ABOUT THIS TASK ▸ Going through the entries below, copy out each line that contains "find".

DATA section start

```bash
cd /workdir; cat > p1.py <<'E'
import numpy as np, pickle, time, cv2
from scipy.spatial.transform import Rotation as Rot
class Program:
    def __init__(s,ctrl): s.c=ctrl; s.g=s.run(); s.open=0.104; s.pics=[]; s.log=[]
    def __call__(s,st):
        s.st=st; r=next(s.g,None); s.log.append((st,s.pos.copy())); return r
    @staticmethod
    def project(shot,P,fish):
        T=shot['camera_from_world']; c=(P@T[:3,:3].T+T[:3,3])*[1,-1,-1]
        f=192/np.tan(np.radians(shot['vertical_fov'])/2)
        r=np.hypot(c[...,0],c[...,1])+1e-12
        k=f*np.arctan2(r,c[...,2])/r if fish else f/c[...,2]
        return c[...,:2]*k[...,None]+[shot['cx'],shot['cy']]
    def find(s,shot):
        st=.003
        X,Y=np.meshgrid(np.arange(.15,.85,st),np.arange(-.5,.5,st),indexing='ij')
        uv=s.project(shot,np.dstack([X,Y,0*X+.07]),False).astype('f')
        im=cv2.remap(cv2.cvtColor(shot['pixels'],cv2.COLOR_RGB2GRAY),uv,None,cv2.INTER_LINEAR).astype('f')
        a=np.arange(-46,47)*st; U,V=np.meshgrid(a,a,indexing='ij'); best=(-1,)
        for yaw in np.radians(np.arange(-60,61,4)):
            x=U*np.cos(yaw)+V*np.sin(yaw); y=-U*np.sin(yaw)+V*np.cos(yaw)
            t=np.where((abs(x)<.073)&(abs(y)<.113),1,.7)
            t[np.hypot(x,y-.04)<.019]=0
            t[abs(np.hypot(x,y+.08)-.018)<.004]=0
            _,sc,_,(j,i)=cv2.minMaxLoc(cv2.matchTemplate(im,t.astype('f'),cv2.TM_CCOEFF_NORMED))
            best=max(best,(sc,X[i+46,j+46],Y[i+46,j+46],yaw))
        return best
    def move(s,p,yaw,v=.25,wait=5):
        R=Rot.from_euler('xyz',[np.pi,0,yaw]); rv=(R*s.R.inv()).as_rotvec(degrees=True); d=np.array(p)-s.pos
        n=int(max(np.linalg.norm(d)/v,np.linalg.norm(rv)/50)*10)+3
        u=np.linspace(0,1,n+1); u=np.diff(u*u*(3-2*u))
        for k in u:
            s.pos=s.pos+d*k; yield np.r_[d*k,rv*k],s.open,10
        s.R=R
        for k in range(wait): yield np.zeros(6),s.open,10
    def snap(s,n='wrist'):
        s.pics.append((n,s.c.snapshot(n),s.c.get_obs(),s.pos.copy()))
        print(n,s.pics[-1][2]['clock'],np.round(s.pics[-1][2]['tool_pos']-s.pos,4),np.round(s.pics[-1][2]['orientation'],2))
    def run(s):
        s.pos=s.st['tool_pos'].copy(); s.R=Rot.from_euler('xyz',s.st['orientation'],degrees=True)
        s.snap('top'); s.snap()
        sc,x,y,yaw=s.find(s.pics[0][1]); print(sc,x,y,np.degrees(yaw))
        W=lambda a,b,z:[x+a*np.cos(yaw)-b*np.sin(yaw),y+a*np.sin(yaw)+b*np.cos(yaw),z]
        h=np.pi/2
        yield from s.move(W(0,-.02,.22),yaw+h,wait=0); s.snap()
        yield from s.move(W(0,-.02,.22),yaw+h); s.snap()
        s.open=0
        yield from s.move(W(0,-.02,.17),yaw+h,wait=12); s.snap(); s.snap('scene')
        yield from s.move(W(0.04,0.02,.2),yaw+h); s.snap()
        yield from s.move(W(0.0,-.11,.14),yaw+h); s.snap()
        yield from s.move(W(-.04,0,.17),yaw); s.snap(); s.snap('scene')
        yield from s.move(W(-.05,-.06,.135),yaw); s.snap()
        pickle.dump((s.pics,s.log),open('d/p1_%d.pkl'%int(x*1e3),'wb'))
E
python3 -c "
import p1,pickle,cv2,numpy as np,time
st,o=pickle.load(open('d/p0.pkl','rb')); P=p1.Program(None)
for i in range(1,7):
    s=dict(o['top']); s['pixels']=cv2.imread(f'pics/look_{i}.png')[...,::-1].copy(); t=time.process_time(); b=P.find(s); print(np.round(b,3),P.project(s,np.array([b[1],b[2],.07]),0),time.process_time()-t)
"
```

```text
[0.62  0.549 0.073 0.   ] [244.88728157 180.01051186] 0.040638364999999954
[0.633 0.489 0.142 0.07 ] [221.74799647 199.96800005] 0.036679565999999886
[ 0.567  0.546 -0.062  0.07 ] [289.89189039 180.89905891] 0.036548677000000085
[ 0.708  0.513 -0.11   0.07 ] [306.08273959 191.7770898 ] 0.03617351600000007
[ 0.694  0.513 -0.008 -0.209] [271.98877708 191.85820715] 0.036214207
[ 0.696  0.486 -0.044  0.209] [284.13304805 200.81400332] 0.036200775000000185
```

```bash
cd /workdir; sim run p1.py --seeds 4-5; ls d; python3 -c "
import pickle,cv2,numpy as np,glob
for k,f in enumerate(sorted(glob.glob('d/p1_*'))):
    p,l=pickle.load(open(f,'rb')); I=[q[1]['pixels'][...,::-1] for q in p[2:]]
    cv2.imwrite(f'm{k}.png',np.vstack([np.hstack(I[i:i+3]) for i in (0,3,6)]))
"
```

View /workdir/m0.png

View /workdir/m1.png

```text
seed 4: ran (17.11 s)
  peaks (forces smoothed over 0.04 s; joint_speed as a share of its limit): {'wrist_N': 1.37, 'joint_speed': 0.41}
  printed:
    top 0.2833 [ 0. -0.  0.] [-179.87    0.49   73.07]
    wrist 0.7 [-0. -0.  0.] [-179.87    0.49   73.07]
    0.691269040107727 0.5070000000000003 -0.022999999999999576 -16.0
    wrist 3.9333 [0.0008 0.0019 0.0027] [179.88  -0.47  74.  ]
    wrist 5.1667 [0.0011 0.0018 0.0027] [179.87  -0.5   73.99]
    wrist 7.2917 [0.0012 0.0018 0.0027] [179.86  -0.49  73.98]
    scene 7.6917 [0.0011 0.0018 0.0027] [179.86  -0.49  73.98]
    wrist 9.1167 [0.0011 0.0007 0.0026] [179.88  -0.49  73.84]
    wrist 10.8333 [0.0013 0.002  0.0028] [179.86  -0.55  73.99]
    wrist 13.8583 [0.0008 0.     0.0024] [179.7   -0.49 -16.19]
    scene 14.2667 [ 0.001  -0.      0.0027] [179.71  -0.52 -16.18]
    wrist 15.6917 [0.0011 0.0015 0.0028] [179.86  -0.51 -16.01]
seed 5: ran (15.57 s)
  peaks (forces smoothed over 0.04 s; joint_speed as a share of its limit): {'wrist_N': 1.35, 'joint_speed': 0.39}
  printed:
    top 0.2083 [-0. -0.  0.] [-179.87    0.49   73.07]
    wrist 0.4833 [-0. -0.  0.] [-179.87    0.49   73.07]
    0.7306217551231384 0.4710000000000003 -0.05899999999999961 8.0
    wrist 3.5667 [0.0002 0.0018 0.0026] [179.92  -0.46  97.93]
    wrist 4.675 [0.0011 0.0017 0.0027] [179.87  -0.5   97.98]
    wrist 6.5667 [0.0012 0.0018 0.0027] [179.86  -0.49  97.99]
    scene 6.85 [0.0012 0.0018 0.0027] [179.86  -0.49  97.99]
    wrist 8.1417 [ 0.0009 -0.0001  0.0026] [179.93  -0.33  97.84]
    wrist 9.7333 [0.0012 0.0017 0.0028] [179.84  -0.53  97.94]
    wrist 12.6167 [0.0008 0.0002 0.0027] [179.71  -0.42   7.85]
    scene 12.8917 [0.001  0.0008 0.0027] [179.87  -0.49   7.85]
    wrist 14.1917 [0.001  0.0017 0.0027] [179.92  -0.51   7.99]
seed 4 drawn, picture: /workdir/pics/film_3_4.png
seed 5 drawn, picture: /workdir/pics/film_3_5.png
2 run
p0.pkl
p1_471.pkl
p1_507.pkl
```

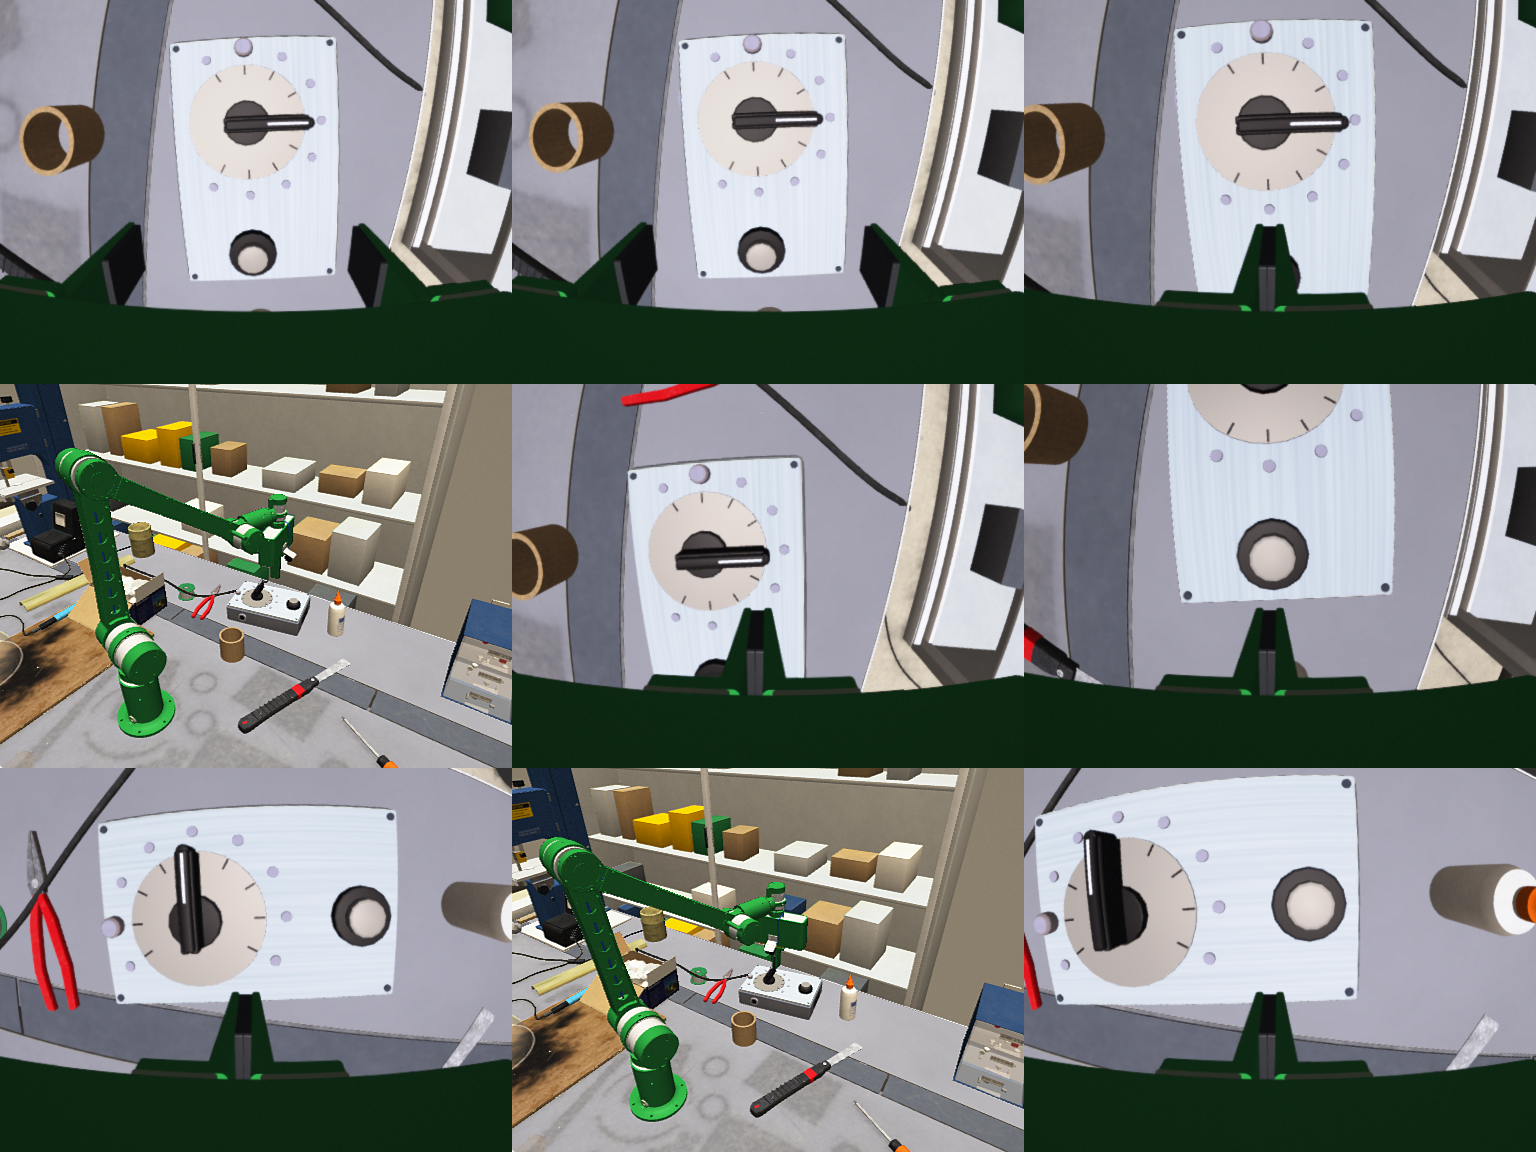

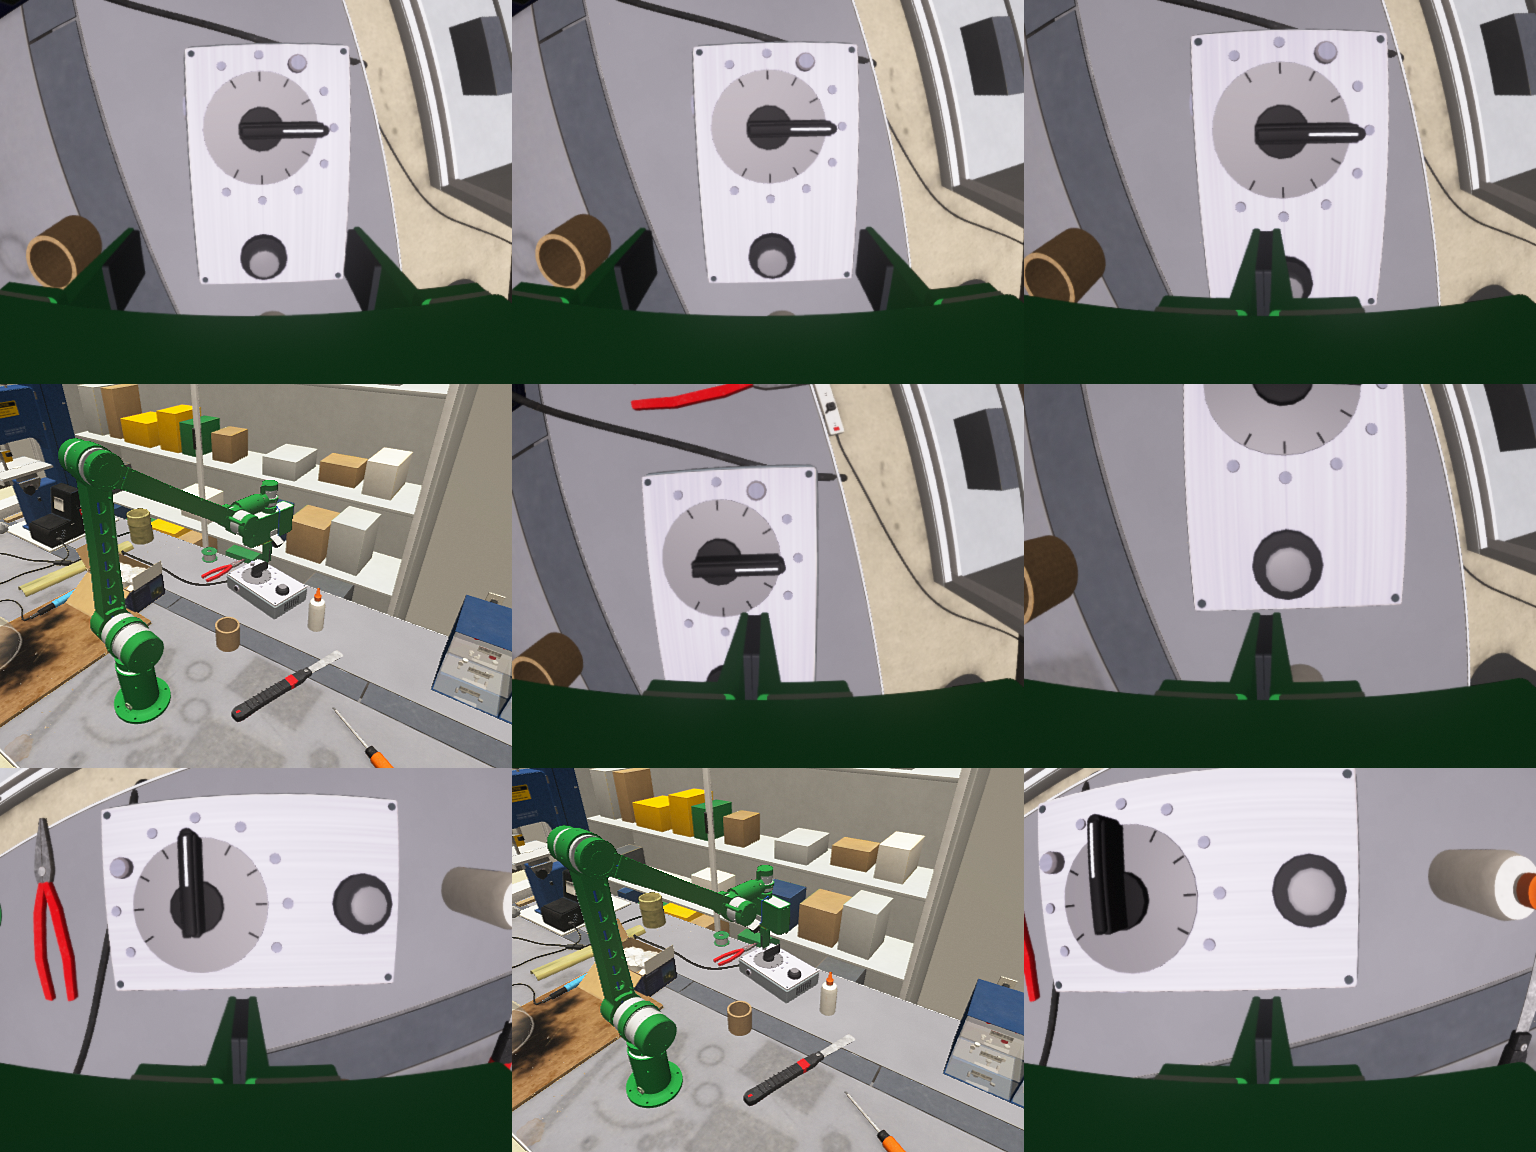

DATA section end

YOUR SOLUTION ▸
    def find(s,shot):
        sc,x,y,yaw=s.find(s.pics[0][1]); print(sc,x,y,np.degrees(yaw))
    s=dict(o['top']); s['pixels']=cv2.imread(f'pics/look_{i}.png')[...,::-1].copy(); t=time.process_time(); b=P.find(s); print(np.round(b,3),P.project(s,np.array([b[1],b[2],.07]),0),time.process_time()-t)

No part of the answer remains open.